Angels & Demons Review: Tom Hanks and the Holy Fail?

May 12, 2009 by  
Filed under - Home, Film Reviews

ANGELS & DEMONS: On General Release Thursday 14th May

Let’s be honest. If you’d arrived at your local multiplex back in 2006 to find a rolling Da Vinci Code audiotape sat on the screen stage with a dead ferret strapped to the cassette player, you’d have been hard pressed to have noticed the difference.

In fact, you probably would’ve had a more pleasurable experience – at least the ferret would’ve have had more character than Tom Hank’s ludicrous barnet.

But with a built-in, fervered cult audience approaching Scientology levels (81 million books sold and counting), there’d be more chance of Jesus striding his way up to Dan Brown’s front door with supoeana in hand, then it would failing to strike box office gold. So here we are with the inevitable follow-up and, minus the original’s sole redeeming feature – Audrey Tatou – how does it fare?

Surprisingly, Ron Howard seems to have exorcised enough of the predecessor’s Demons to craft something suitably purgatorial – not exactly heavenly and not (annoyingly for my sub-line) another case of Tom Hanks and the Holy Fail.

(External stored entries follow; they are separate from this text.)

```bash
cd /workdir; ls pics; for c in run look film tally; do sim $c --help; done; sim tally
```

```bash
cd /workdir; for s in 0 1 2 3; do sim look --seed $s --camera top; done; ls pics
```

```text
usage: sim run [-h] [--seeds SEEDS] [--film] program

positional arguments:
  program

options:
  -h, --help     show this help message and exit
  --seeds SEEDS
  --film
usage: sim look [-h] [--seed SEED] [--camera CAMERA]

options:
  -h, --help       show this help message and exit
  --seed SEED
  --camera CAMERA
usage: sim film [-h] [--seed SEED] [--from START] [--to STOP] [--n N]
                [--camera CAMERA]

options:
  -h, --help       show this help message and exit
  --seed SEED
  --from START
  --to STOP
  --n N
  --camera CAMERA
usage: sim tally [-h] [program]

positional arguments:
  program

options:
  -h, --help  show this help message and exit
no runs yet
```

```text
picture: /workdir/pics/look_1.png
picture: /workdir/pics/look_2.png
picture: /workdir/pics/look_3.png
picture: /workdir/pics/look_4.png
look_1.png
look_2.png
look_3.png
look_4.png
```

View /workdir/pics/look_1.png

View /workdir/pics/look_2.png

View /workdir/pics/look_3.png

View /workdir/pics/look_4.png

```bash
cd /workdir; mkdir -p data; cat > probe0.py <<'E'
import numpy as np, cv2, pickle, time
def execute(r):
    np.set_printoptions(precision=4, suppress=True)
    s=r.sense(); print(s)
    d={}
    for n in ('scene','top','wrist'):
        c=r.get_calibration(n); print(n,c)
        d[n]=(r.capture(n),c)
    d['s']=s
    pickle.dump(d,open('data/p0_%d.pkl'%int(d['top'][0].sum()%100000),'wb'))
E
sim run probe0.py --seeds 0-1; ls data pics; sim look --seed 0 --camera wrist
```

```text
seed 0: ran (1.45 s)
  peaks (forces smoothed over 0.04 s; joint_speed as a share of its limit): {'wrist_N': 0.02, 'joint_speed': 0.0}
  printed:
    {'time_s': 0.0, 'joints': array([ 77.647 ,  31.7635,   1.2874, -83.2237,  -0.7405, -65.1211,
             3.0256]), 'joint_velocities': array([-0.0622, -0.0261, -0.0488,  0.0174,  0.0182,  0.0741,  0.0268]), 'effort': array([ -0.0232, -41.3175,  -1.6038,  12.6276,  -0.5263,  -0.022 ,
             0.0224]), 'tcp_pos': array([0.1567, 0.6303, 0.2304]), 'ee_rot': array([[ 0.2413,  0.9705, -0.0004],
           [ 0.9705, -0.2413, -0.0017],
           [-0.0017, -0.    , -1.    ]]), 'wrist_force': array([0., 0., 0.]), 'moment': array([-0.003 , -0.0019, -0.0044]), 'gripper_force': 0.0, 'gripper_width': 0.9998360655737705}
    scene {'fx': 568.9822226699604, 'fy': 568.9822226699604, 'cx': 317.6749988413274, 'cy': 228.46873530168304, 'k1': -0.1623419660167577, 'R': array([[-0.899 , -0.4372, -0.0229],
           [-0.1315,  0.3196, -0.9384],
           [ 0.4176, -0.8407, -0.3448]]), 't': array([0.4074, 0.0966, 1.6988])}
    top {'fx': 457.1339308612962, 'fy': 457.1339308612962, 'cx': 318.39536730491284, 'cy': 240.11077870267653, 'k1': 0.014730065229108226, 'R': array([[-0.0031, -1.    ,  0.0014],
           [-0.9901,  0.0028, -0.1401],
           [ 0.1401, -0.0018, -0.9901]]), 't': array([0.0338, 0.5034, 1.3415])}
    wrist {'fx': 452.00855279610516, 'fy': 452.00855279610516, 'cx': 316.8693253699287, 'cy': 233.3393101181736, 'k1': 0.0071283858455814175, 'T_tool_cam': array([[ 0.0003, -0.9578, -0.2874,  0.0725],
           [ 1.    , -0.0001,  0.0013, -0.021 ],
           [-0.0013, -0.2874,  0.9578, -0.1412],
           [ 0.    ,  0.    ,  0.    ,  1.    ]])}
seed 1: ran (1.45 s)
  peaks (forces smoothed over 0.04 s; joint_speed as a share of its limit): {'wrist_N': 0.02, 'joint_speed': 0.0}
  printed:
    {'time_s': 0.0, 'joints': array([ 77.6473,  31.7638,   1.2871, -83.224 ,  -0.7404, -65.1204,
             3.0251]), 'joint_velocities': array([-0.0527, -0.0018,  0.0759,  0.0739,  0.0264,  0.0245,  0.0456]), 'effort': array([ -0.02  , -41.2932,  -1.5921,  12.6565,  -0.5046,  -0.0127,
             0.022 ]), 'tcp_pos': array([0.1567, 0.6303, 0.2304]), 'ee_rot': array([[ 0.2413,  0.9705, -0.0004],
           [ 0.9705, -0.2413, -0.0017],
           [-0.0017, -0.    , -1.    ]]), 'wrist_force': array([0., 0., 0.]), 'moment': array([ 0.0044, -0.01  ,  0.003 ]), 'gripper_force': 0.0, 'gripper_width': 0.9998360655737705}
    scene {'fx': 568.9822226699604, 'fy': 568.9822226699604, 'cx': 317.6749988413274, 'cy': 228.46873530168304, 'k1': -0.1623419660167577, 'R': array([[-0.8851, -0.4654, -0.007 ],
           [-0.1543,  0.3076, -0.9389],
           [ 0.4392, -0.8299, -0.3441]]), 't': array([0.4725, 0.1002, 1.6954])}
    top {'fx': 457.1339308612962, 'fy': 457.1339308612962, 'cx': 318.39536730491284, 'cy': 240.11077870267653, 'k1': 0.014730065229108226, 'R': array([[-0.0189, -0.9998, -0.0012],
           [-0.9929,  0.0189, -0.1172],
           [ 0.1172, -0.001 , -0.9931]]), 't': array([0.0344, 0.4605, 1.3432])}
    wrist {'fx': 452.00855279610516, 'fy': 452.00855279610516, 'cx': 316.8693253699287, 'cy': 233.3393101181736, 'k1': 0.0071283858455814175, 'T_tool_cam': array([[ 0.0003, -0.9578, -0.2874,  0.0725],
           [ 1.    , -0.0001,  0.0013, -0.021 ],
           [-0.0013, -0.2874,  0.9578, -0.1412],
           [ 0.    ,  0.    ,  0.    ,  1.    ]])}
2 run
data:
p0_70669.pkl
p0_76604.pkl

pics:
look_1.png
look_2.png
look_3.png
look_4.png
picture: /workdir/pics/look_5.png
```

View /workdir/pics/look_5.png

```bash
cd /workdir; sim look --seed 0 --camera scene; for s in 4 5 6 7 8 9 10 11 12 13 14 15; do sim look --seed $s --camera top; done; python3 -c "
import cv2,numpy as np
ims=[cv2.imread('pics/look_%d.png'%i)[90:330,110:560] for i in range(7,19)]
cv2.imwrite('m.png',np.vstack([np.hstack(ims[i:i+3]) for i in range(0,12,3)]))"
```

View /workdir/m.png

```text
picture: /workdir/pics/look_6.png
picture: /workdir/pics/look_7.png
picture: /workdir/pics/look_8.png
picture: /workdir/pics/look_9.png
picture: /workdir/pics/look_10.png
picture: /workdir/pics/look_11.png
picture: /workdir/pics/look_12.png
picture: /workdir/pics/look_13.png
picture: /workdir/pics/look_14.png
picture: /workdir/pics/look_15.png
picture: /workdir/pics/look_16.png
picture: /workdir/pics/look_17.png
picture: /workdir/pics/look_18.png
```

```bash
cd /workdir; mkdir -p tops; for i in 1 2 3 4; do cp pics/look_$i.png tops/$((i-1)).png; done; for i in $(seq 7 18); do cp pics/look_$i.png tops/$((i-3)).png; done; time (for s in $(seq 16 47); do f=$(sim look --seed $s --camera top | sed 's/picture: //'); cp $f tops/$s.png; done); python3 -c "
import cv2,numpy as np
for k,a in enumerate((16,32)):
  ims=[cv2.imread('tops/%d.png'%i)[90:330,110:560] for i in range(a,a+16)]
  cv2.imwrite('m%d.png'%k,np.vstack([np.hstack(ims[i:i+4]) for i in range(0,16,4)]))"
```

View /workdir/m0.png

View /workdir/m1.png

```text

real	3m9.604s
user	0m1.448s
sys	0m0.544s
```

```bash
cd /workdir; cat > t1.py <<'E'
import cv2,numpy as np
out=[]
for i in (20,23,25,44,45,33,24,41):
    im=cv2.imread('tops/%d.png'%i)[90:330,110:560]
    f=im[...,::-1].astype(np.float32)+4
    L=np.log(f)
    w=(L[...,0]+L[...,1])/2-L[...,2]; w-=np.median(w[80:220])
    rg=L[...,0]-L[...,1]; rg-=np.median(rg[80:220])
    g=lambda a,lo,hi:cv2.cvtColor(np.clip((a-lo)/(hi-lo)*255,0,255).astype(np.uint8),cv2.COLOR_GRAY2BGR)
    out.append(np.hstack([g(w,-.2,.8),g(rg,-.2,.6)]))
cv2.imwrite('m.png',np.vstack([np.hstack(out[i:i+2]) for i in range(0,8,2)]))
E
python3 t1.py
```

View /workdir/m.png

Everyone’s favourite action-librarian Robert Langdon is back and this time he’s being tapped (as opposed to ‘shut’) up by the Vatican in a race against time. The illusive and somewhat mythical Illuminati (religion shunning intellectuals) have resurfaced and are going about torturing and murdering the prime candidates for the next Pope-ship. To make matters even more confusing, they’ve also apparently been studying at the Rube Goldberg school of complexity.

Why simply use a gun when a stolen vial of anti-matter can blow Priests away with philosophically apoplectic fury?

While The Da Vinci Code drowned in its own self-indulgent waffliness, Angels & Demons keeps things as mercifully to the point as possible. In place of the multi-location, info-dump dialogue of the original, there is a relatively concise plot (scientific doohickey stolen/priests in danger/5 hours to find them), restrained expository back and forths, and an urgent pace that plays out with all the mechanics of a cop/chase movie. Imagine if Jack Bauer had studied at the school of Harvard instead of CTU and you’re halfway there.

The supporting cast boosts goodwill too. The Illumi-naughty prove a substantially diabolical villain by using a hard-ass hit-man who’s geniunely threatening (watch out for some wickedly brilliant Se7en-esque death-traps) and Hanks’ stunning physicist in arms, Ayelet Zurer, performs ample eye-candy duty.

Still, that isn’t to say everything’s perfect. Ewan McGregor’s bi-polar CV can notch down another ‘meh’, with an increasingly bewildering accent and bland sense of stoic duty dragging him down to Paul Bettany-levels of annoyance. The majority of the dialogue is similarly hackneyed and Hanks remains the King of the ‘blatantly bloody obvious’ descriptive statement. And well, everything’s just a bit average – not really controversial enough to make headlines and not really captivating enough to justify itself.

While the franchise hasn’t yet performed a resurrection of divine proportions, it’s certainly a step in the right direction.